Saturday, 8 January 2011

Movie Review: Rebel Without A Cause (1955)


Rebel Without A Cause is one of the earliest serious teenage dramas, an examination of the seemingly insurmountable agony faced by young people in the face of clueless parents. It is also a gripping film, tightly directed by Nicholas Ray, who extracts enthralling, haunting, and career-defining performances from James Dean, Natalie Wood and Sal Mineo.

Jim (Dean), Judy (Wood), and John, nicknamed Plato (Mineo) are deeply troubled Los Angeles teenagers: all three are suffering from severe conflicts with their parents. Jim's dad is spineless, and his mother domineering. Judy is getting no affection and a lot of verbal abuse from her father, and she is hanging out with "the kids", the local bully gang and their leader Buzz. Plato's parents are simply not there: he does not really know anything about his father, and his mother recently abandoned him, leaving him in the care of a housekeeper.

After an evening when their lives cross at the local police juvenile office, Plato befriends Jim and sees in him a replacement father figure. Jim is attracted to Judy, but she pretends to be more interested in fitting in with the kids while flirting with Buzz. Jim is soon on the wrong side of the kids and agrees to challenge Buzz in a chicken run: an illegal car race towards a sheer cliff, with the first to bail labelled a chicken. As Judy, Plato, and the rest of the local teenagers watch, the race ends in tragedy. Judy and Jim warm up to each other, but the bully boys want to silence Jim before he talks to the police about the illegal race.


Rebel Without A Cause features a memorable and dominant James Dean performance. Showing remarkable vulnerability and anguish, his portrayal of Jim Stark as a tormented teenager crying out for guidance is riveting. The movie piles the pressure on Jim: he get no help from his Dad; the local bullies turn against him; all of a sudden Jim is thrust into the role of Plato's surrogate Dad; and his first, seemingly innocuous mis-step as a father figure results in a calamity. The film at least offers some hope that with a woman believing in him, things could get better.

James Dean at 24 years old, Natalie Wood at 17 and Sal Mineo at 16 dominate Rebel Without A Cause, and enshrine their screen personas: Dean as the cool but troubled soul; Wood as the innocent but dangerous girl, and Mineo as the sad misfit. Their performances shine through the film, and into legend.

In one of movie history's cruel twists, all three suffered unexpected deaths. Dean perished in a head-on car crash later in 1955, the same year that Rebel was released, and just three films into his career.
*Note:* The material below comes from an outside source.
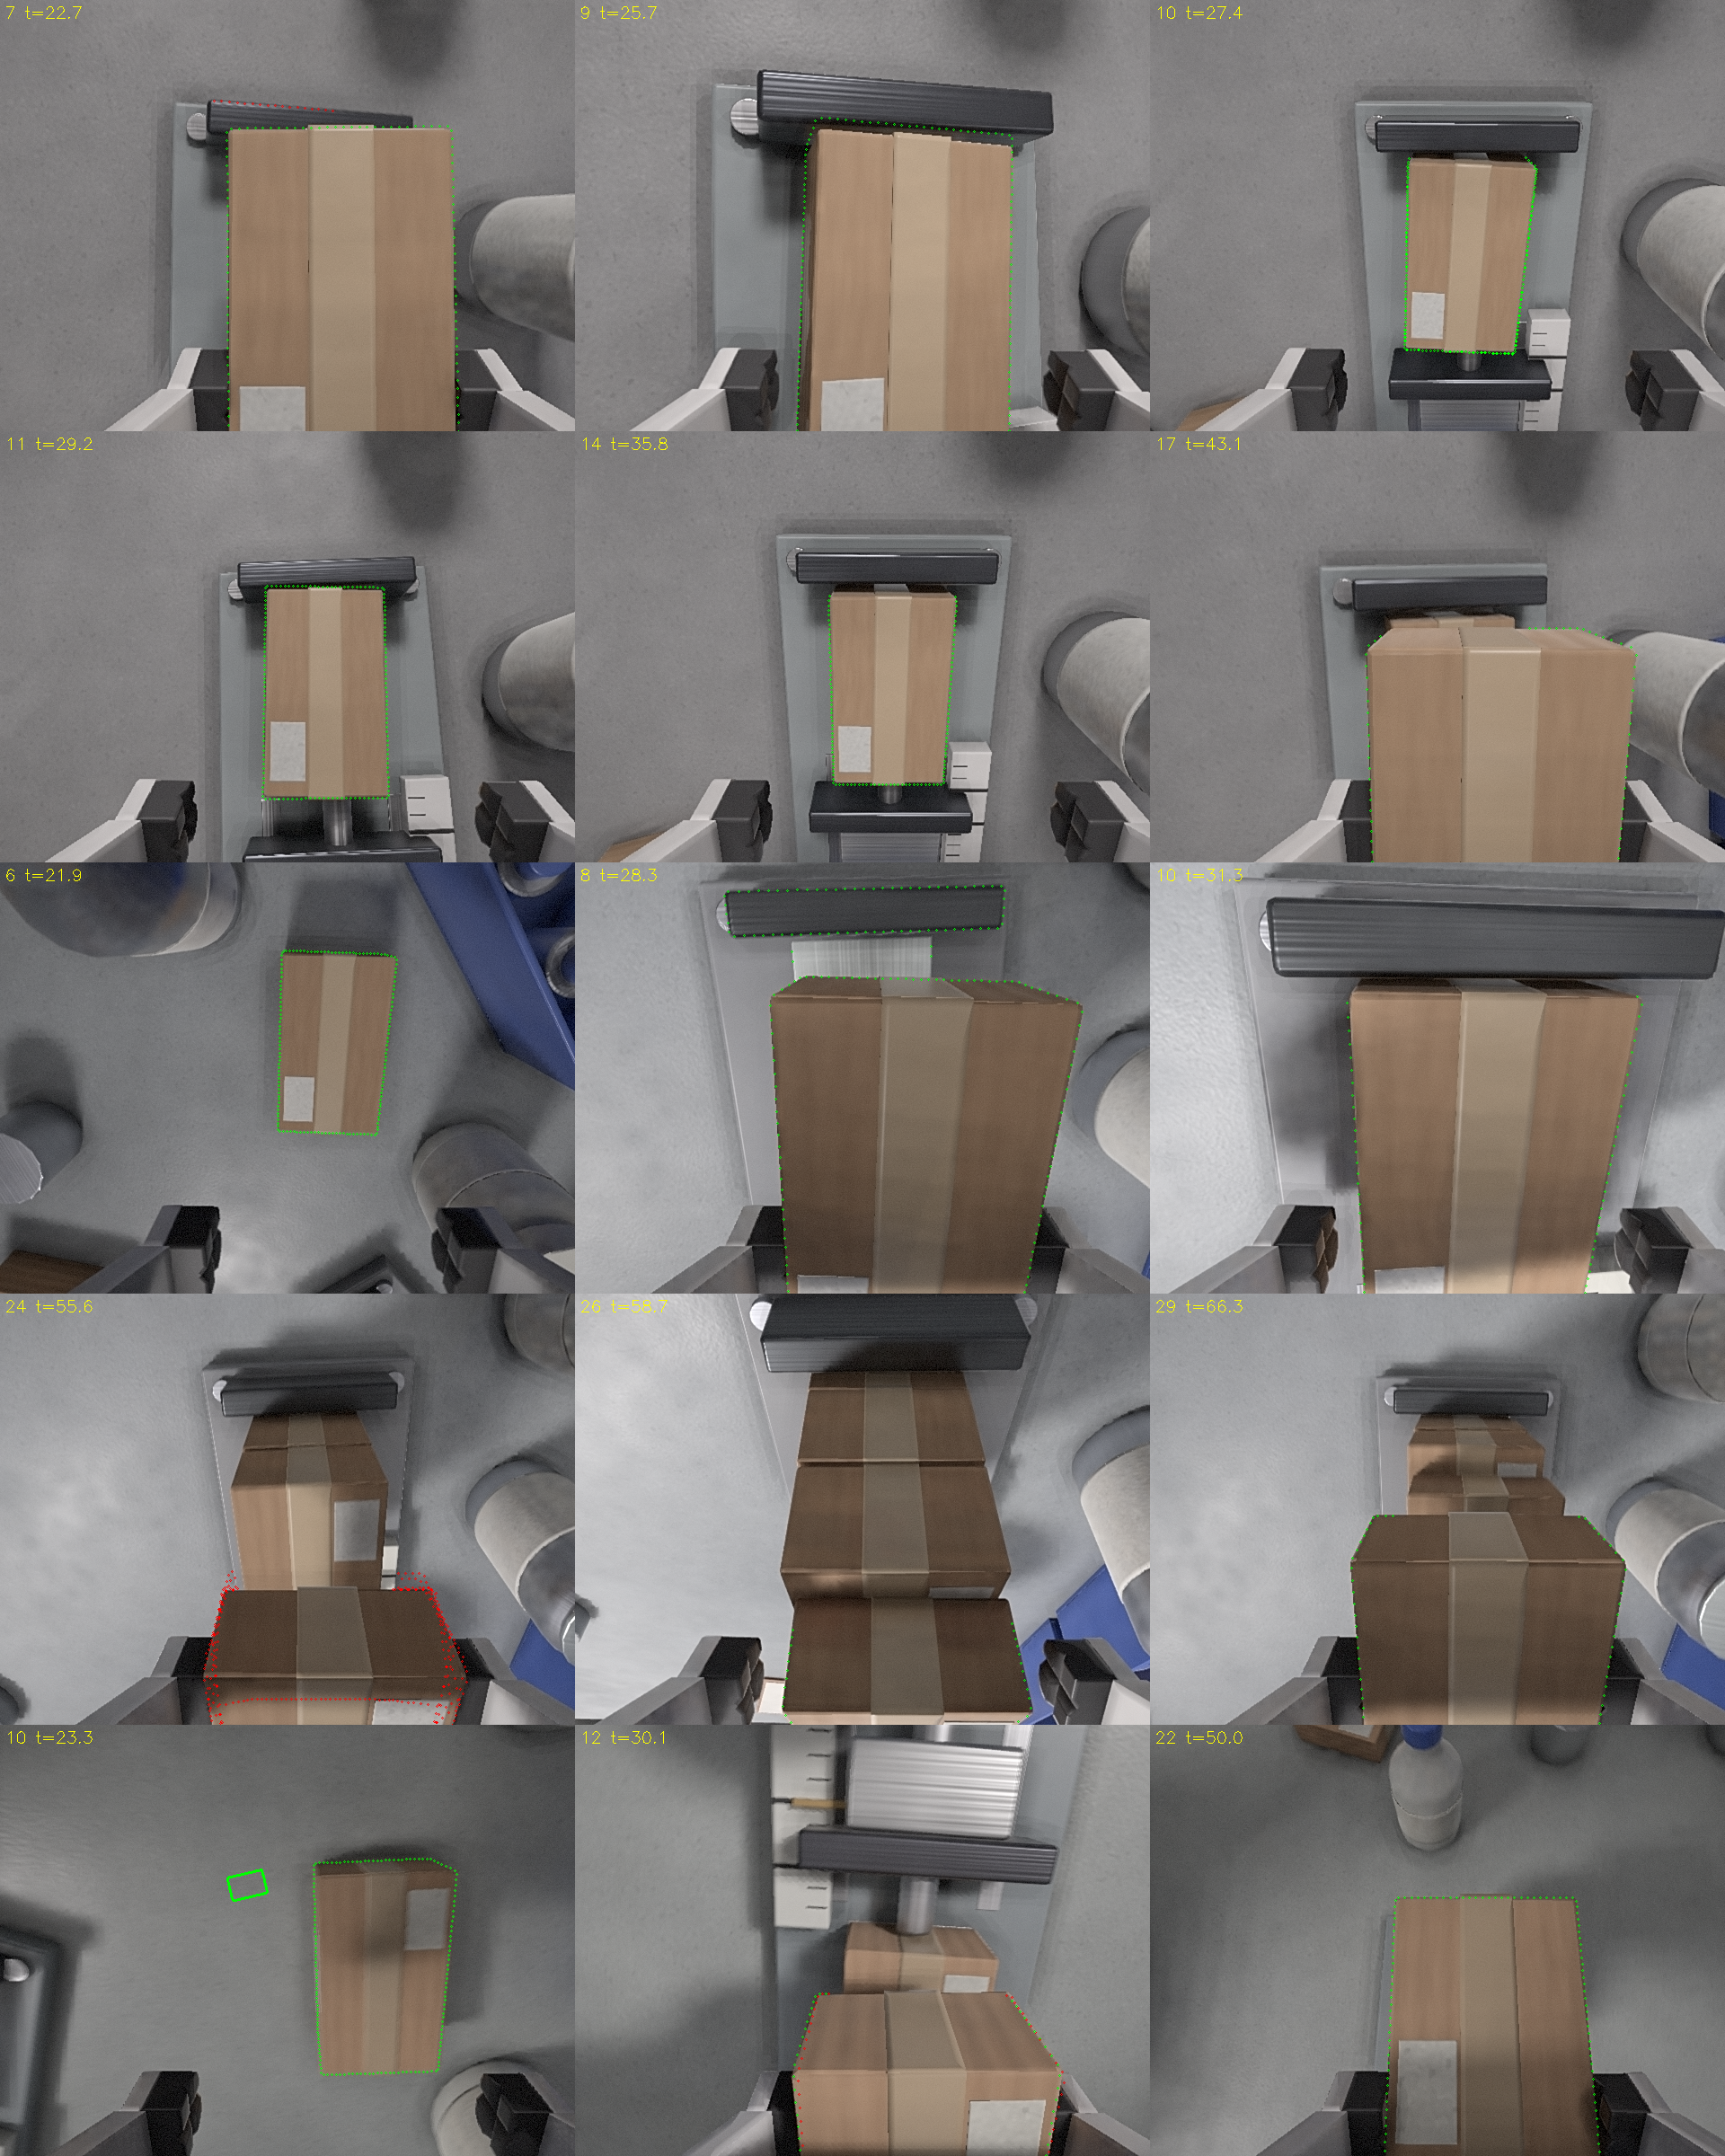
Mineo was murdered in a 1976 random stabbing. Wood accidentally drowned in 1981, after falling overboard from a yacht.

Rebel Without A Cause draws a straight, bold line between failed parenting, specifically failed fatherhood, and troubled teenagers. The film is not subtle about Jim's emancipated dad utterly failing to provide any guidance about becoming a man. Judy's father appears unable to deal with her as a woman rather than a child. And the void created by the absence of a father figure in Plato's life is the core of his journey into darkness. In the absence of a named cause, disillusionment stemming from emotional abandonment will have to do.